Пронзительно и пугающе зазвонил телефон.
— Голубков! — схватил трубку генерал. — Да! Док! Да, я слушаю!
Он нажал кнопку громкой связи.
— Плохи дела, товарищ генерал, — услышали все голос Дока.
— Что?
— Ушел Ахмет.
— Как — ушел? Ты что, Док? А где Муха?
— Муха… — Голос пресекся.
— …Стреляй, Док, стреляй! — умолял Муха.
У Дока впервые в жизни дрожали руки. Он мог выстрелить очень точно. Мог выстрелить даже на звук в полной темноте, совсем недавно это ему очень пригодилось в подземелье. Но сейчас надо было выстрелить в друга. Да что там — выстрелить почти в самого себя. Нет, еще дороже — в саму суть этой жизни на земле.
И Док опустил пистолет.
Ахмет протащил Муху до угла, бросил его и кинулся во двор.
Док опомнился, побежал за бандитом но того уже во дворе не было.
Муха не двигался. Только пальцы судорожно сжимали капсулу.
Когда Док наклонился, Муха открыл глаза.
— Док, — сказал он.
— Да, Муха, не шевелись, ты будешь жить.
— Мне не хочется жить, — сказал Муха. Какого черта ты его отпустил!
И потерял сознание.
Док вызвал «скорую», Муху перевезли в больницу, тут же положили на операционный стол…

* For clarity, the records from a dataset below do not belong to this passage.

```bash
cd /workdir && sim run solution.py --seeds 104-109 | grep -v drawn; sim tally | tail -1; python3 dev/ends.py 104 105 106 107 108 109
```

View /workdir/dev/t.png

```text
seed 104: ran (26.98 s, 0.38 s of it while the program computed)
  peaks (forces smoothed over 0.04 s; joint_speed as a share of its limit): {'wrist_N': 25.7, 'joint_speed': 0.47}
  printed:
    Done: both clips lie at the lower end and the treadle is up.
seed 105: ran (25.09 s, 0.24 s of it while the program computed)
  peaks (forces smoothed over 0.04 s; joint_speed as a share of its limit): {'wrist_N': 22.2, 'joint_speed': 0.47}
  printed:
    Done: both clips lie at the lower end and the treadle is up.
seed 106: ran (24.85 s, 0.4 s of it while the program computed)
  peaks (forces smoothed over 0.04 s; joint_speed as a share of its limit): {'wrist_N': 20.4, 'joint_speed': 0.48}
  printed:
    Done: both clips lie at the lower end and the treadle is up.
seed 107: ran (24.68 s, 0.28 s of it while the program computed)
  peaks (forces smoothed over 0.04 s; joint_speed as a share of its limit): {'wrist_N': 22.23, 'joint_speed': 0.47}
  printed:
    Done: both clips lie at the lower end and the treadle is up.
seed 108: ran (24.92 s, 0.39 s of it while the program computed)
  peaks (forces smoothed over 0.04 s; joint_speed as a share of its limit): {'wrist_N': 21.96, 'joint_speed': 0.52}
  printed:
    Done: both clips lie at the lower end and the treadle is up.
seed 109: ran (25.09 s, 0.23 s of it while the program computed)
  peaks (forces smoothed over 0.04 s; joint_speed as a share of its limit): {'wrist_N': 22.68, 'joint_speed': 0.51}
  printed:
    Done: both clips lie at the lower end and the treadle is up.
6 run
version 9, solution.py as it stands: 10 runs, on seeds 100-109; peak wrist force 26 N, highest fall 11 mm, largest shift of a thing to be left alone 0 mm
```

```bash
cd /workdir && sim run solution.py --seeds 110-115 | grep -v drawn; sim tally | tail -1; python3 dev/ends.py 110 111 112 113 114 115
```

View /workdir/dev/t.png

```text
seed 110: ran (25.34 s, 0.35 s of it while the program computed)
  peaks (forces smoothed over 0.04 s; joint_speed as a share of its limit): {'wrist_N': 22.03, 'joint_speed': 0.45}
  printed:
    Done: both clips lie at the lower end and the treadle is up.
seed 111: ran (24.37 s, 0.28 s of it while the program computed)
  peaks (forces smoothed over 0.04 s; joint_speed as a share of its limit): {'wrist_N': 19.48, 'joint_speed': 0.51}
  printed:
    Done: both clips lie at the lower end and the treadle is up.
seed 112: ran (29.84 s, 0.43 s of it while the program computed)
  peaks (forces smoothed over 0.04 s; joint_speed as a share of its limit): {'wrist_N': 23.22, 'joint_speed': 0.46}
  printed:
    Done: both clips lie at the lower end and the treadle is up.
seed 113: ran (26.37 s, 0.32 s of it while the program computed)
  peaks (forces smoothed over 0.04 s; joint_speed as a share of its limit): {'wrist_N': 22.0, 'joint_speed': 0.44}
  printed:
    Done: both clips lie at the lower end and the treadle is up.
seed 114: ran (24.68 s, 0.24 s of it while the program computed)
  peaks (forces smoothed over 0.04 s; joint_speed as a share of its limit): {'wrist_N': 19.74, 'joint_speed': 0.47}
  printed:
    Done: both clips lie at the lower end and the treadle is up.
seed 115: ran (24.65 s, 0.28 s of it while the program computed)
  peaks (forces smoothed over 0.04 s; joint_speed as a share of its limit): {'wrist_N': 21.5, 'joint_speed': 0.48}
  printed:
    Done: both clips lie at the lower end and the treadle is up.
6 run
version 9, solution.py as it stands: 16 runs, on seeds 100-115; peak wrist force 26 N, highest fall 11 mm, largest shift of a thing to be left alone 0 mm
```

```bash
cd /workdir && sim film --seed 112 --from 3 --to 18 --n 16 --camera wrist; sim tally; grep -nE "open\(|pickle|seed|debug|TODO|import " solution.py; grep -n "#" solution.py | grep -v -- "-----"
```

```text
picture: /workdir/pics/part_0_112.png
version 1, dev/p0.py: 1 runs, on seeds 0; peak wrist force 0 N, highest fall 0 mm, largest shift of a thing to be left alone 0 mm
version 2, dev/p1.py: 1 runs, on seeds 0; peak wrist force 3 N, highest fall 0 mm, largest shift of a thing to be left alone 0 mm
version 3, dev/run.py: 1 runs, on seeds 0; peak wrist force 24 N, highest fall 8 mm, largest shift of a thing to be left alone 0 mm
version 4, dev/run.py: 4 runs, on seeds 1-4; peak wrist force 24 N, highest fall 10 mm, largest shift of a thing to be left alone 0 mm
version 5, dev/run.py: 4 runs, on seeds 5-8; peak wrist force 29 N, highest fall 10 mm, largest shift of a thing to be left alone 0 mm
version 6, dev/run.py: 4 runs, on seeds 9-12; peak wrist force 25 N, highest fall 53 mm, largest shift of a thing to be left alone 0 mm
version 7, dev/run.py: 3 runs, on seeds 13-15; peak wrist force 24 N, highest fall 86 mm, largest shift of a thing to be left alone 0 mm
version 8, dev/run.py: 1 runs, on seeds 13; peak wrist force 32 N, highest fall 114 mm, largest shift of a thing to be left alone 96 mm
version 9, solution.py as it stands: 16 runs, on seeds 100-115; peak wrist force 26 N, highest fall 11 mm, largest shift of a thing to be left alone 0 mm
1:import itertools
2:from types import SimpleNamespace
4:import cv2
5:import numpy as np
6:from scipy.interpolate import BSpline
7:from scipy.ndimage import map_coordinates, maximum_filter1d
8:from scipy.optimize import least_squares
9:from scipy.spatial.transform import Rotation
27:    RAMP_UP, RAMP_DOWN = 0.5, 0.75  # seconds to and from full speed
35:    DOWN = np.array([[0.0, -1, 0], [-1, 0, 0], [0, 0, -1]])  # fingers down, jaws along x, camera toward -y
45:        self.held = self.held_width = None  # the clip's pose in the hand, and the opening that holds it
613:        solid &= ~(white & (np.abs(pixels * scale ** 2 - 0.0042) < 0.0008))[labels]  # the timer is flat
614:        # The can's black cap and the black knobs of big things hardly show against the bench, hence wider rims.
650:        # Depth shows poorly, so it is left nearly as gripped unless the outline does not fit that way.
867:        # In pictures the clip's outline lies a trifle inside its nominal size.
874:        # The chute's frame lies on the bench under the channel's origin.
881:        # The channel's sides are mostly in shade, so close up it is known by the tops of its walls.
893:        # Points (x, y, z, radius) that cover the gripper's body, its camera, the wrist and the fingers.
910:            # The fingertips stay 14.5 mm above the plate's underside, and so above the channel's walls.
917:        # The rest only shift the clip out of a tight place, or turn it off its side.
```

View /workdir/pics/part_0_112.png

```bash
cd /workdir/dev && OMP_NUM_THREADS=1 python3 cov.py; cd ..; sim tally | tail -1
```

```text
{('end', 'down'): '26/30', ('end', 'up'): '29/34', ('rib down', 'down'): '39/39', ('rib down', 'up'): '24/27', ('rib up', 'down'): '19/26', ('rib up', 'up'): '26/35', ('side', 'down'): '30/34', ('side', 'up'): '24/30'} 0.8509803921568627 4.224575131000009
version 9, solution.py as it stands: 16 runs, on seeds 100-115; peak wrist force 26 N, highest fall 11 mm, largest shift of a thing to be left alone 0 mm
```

У Дока то и дело звонил мобильник, но он не отвечал. Ему нечего было сказать. Только когда врач вышел из операционной и, утирая пот, сообщил уставшим голосом: «Будет жить», Док набрал номер Голубкова.
— Где капсула? — спросил Голубков после паузы.
— У меня. Но я думаю, у него осталась еще одна.
— Найди его, Док, — сказал Голубков. — Найди и убей! Он положил трубку и еще минут пять молчал.
Молчали и ребята.
— Вот вам и последняя надежда, — сказал Пастух. — Терпеть не могу последнюю надежду.
— А ты бы выстрелил? — спросил Артист.
— Да.
— А я бы не смог, — сказал Артист.
— Все, хватит сантиментов, — прервал их Голубков. — На чем мы остановились?
— На Огинской, — сказал Пастух.
— А что-то еще о ней известно?
— Известно, — кивнул Билл, который тактично молчал во время всего предшествующего разговора.
— Значит, отбыла в Штаты, а потом?
— Так, дальше конечно же бегство из Соединенных Штатов. И отгадайте с трех раз куда?
— В Африку, — предположил тут же Артист.
— В Австралию, — немного подумав, сказал Голубков.